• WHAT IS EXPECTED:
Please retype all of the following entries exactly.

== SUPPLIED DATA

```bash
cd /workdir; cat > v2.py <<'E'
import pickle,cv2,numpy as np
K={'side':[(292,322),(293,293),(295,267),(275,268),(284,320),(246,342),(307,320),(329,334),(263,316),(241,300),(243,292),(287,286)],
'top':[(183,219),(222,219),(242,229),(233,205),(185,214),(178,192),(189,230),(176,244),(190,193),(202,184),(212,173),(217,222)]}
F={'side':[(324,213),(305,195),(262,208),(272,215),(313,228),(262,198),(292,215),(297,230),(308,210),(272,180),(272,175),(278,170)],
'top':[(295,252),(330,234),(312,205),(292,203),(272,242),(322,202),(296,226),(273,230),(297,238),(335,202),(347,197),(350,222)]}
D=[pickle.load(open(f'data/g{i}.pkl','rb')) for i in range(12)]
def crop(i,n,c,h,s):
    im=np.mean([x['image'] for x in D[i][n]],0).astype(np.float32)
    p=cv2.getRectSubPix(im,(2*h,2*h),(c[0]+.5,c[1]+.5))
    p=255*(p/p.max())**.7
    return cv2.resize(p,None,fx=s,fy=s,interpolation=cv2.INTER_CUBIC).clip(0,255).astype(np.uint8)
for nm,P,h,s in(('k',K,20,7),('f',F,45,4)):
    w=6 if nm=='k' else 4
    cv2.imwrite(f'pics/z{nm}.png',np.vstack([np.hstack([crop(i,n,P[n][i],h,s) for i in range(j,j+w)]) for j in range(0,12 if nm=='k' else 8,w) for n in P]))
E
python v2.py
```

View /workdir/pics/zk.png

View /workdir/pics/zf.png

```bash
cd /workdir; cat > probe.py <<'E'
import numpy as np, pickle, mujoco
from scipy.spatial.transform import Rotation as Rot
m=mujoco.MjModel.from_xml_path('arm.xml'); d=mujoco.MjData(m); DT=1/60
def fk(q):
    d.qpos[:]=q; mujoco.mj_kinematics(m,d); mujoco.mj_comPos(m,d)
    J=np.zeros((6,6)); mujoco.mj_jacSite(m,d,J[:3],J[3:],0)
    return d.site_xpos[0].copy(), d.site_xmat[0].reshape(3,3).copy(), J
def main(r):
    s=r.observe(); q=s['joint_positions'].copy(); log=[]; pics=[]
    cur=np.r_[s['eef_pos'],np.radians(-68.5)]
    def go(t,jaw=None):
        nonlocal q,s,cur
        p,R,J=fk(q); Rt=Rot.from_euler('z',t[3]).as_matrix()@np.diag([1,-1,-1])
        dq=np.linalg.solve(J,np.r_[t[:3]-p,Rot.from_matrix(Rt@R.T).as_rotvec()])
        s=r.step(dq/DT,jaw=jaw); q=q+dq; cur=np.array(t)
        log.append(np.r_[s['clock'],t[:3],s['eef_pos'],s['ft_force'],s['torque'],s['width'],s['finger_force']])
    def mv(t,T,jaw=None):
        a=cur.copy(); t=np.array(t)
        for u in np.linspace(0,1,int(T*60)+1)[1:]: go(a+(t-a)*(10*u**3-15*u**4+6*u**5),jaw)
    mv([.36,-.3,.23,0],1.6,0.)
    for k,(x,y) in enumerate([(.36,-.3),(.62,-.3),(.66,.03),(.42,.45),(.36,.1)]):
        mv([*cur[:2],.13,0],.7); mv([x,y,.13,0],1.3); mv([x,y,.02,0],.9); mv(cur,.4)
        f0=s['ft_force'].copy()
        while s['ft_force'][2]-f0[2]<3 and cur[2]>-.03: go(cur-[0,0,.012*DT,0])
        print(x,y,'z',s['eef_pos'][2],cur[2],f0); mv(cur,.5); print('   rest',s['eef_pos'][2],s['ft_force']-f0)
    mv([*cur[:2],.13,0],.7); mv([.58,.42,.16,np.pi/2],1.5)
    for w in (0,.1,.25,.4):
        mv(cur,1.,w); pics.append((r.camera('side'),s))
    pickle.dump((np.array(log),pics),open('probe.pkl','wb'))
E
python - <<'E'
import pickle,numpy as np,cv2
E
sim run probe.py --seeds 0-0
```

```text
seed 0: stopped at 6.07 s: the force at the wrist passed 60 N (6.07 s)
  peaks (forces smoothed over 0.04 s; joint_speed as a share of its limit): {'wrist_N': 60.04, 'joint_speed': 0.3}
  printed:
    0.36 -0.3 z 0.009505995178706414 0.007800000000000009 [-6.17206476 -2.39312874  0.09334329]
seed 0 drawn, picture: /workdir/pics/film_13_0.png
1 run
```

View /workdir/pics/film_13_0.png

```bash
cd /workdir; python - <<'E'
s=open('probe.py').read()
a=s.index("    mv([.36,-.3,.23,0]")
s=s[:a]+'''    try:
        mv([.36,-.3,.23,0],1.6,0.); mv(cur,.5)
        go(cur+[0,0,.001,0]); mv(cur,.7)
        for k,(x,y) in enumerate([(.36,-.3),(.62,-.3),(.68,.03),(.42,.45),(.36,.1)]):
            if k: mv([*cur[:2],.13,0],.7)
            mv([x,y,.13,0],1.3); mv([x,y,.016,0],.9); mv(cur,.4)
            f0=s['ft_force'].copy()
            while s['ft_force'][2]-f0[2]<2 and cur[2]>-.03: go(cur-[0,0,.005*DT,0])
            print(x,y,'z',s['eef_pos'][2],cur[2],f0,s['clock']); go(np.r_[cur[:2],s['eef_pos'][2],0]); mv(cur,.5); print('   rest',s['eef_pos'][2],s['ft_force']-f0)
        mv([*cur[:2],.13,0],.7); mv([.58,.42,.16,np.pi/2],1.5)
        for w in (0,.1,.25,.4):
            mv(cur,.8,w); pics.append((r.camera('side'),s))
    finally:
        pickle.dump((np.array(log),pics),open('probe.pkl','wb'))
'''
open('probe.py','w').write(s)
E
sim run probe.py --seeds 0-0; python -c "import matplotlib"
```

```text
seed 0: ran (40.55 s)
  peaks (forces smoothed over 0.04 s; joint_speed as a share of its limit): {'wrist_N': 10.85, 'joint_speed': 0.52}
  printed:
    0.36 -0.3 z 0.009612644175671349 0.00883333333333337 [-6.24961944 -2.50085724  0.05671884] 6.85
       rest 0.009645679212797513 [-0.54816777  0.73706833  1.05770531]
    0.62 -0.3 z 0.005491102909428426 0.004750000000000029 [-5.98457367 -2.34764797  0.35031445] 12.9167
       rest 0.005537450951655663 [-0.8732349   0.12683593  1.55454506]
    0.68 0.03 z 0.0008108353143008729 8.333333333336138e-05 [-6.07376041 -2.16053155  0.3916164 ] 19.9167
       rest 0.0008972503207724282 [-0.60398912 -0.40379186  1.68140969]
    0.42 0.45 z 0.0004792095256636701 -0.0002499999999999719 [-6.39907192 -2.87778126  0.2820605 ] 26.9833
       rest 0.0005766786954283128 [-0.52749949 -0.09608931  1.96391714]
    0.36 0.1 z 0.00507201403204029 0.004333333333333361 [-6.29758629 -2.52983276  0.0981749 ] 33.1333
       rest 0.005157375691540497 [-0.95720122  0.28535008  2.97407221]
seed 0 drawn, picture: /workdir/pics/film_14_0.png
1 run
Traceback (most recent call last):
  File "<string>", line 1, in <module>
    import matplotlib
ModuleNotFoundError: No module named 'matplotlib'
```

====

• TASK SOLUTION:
```bash
cd /workdir; cat > v2.py <<'E'
import pickle,cv2,numpy as np
K={'side':[(292,322),(293,293),(295,267),(275,268),(284,320),(246,342),(307,320),(329,334),(263,316),(241,300),(243,292),(287,286)],
'top':[(183,219),(222,219),(242,229),(233,205),(185,214),(178,192),(189,230),(176,244),(190,193),(202,184),(212,173),(217,222)]}
F={'side':[(324,213),(305,195),(262,208),(272,215),(313,228),(262,198),(292,215),(297,230),(308,210),(272,180),(272,175),(278,170)],
'top':[(295,252),(330,234),(312,205),(292,203),(272,242),(322,202),(296,226),(273,230),(297,238),(335,202),(347,197),(350,222)]}
D=[pickle.load(open(f'data/g{i}.pkl','rb')) for i in range(12)]
def crop(i,n,c,h,s):
    im=np.mean([x['image'] for x in D[i][n]],0).astype(np.float32)
    p=cv2.getRectSubPix(im,(2*h,2*h),(c[0]+.5,c[1]+.5))
    p=255*(p/p.max())**.7
    return cv2.resize(p,None,fx=s,fy=s,interpolation=cv2.INTER_CUBIC).clip(0,255).astype(np.uint8)
for nm,P,h,s in(('k',K,20,7),('f',F,45,4)):
    w=6 if nm=='k' else 4
    cv2.imwrite(f'pics/z{nm}.png',np.vstack([np.hstack([crop(i,n,P[n][i],h,s) for i in range(j,j+w)]) for j in range(0,12 if nm=='k' else 8,w) for n in P]))
E
python v2.py
```

View /workdir/pics/zk.png

View /workdir/pics/zf.png

```bash
cd /workdir; cat > probe.py <<'E'
import numpy as np, pickle, mujoco
from scipy.spatial.transform import Rotation as Rot
m=mujoco.MjModel.from_xml_path('arm.xml'); d=mujoco.MjData(m); DT=1/60
def fk(q):
    d.qpos[:]=q; mujoco.mj_kinematics(m,d); mujoco.mj_comPos(m,d)
    J=np.zeros((6,6)); mujoco.mj_jacSite(m,d,J[:3],J[3:],0)
    return d.site_xpos[0].copy(), d.site_xmat[0].reshape(3,3).copy(), J
def main(r):
    s=r.observe(); q=s['joint_positions'].copy(); log=[]; pics=[]
    cur=np.r_[s['eef_pos'],np.radians(-68.5)]
    def go(t,jaw=None):
        nonlocal q,s,cur
        p,R,J=fk(q); Rt=Rot.from_euler('z',t[3]).as_matrix()@np.diag([1,-1,-1])
        dq=np.linalg.solve(J,np.r_[t[:3]-p,Rot.from_matrix(Rt@R.T).as_rotvec()])
        s=r.step(dq/DT,jaw=jaw); q=q+dq; cur=np.array(t)
        log.append(np.r_[s['clock'],t[:3],s['eef_pos'],s['ft_force'],s['torque'],s['width'],s['finger_force']])
    def mv(t,T,jaw=None):
        a=cur.copy(); t=np.array(t)
        for u in np.linspace(0,1,int(T*60)+1)[1:]: go(a+(t-a)*(10*u**3-15*u**4+6*u**5),jaw)
    mv([.36,-.3,.23,0],1.6,0.)
    for k,(x,y) in enumerate([(.36,-.3),(.62,-.3),(.66,.03),(.42,.45),(.36,.1)]):
        mv([*cur[:2],.13,0],.7); mv([x,y,.13,0],1.3); mv([x,y,.02,0],.9); mv(cur,.4)
        f0=s['ft_force'].copy()
        while s['ft_force'][2]-f0[2]<3 and cur[2]>-.03: go(cur-[0,0,.012*DT,0])
        print(x,y,'z',s['eef_pos'][2],cur[2],f0); mv(cur,.5); print('   rest',s['eef_pos'][2],s['ft_force']-f0)
    mv([*cur[:2],.13,0],.7); mv([.58,.42,.16,np.pi/2],1.5)
    for w in (0,.1,.25,.4):
        mv(cur,1.,w); pics.append((r.camera('side'),s))
    pickle.dump((np.array(log),pics),open('probe.pkl','wb'))
E
python - <<'E'
import pickle,numpy as np,cv2
E
sim run probe.py --seeds 0-0
```

```text
seed 0: stopped at 6.07 s: the force at the wrist passed 60 N (6.07 s)
  peaks (forces smoothed over 0.04 s; joint_speed as a share of its limit): {'wrist_N': 60.04, 'joint_speed': 0.3}
  printed:
    0.36 -0.3 z 0.009505995178706414 0.007800000000000009 [-6.17206476 -2.39312874  0.09334329]
seed 0 drawn, picture: /workdir/pics/film_13_0.png
1 run
```

View /workdir/pics/film_13_0.png

```bash
cd /workdir; python - <<'E'
s=open('probe.py').read()
a=s.index("    mv([.36,-.3,.23,0]")
s=s[:a]+'''    try:
        mv([.36,-.3,.23,0],1.6,0.); mv(cur,.5)
        go(cur+[0,0,.001,0]); mv(cur,.7)
        for k,(x,y) in enumerate([(.36,-.3),(.62,-.3),(.68,.03),(.42,.45),(.36,.1)]):
            if k: mv([*cur[:2],.13,0],.7)
            mv([x,y,.13,0],1.3); mv([x,y,.016,0],.9); mv(cur,.4)
            f0=s['ft_force'].copy()
            while s['ft_force'][2]-f0[2]<2 and cur[2]>-.03: go(cur-[0,0,.005*DT,0])
            print(x,y,'z',s['eef_pos'][2],cur[2],f0,s['clock']); go(np.r_[cur[:2],s['eef_pos'][2],0]); mv(cur,.5); print('   rest',s['eef_pos'][2],s['ft_force']-f0)
        mv([*cur[:2],.13,0],.7); mv([.58,.42,.16,np.pi/2],1.5)
        for w in (0,.1,.25,.4):
            mv(cur,.8,w); pics.append((r.camera('side'),s))
    finally:
        pickle.dump((np.array(log),pics),open('probe.pkl','wb'))
'''
open('probe.py','w').write(s)
E
sim run probe.py --seeds 0-0; python -c "import matplotlib"
```

```text
seed 0: ran (40.55 s)
  peaks (forces smoothed over 0.04 s; joint_speed as a share of its limit): {'wrist_N': 10.85, 'joint_speed': 0.52}
  printed:
    0.36 -0.3 z 0.009612644175671349 0.00883333333333337 [-6.24961944 -2.50085724  0.05671884] 6.85
       rest 0.009645679212797513 [-0.54816777  0.73706833  1.05770531]
    0.62 -0.3 z 0.005491102909428426 0.004750000000000029 [-5.98457367 -2.34764797  0.35031445] 12.9167
       rest 0.005537450951655663 [-0.8732349   0.12683593  1.55454506]
    0.68 0.03 z 0.0008108353143008729 8.333333333336138e-05 [-6.07376041 -2.16053155  0.3916164 ] 19.9167
       rest 0.0008972503207724282 [-0.60398912 -0.40379186  1.68140969]
    0.42 0.45 z 0.0004792095256636701 -0.0002499999999999719 [-6.39907192 -2.87778126  0.2820605 ] 26.9833
       rest 0.0005766786954283128 [-0.52749949 -0.09608931  1.96391714]
    0.36 0.1 z 0.00507201403204029 0.004333333333333361 [-6.29758629 -2.52983276  0.0981749 ] 33.1333
       rest 0.005157375691540497 [-0.95720122  0.28535008  2.97407221]
seed 0 drawn, picture: /workdir/pics/film_14_0.png
1 run
Traceback (most recent call last):
  File "<string>", line 1, in <module>
    import matplotlib
ModuleNotFoundError: No module named 'matplotlib'
```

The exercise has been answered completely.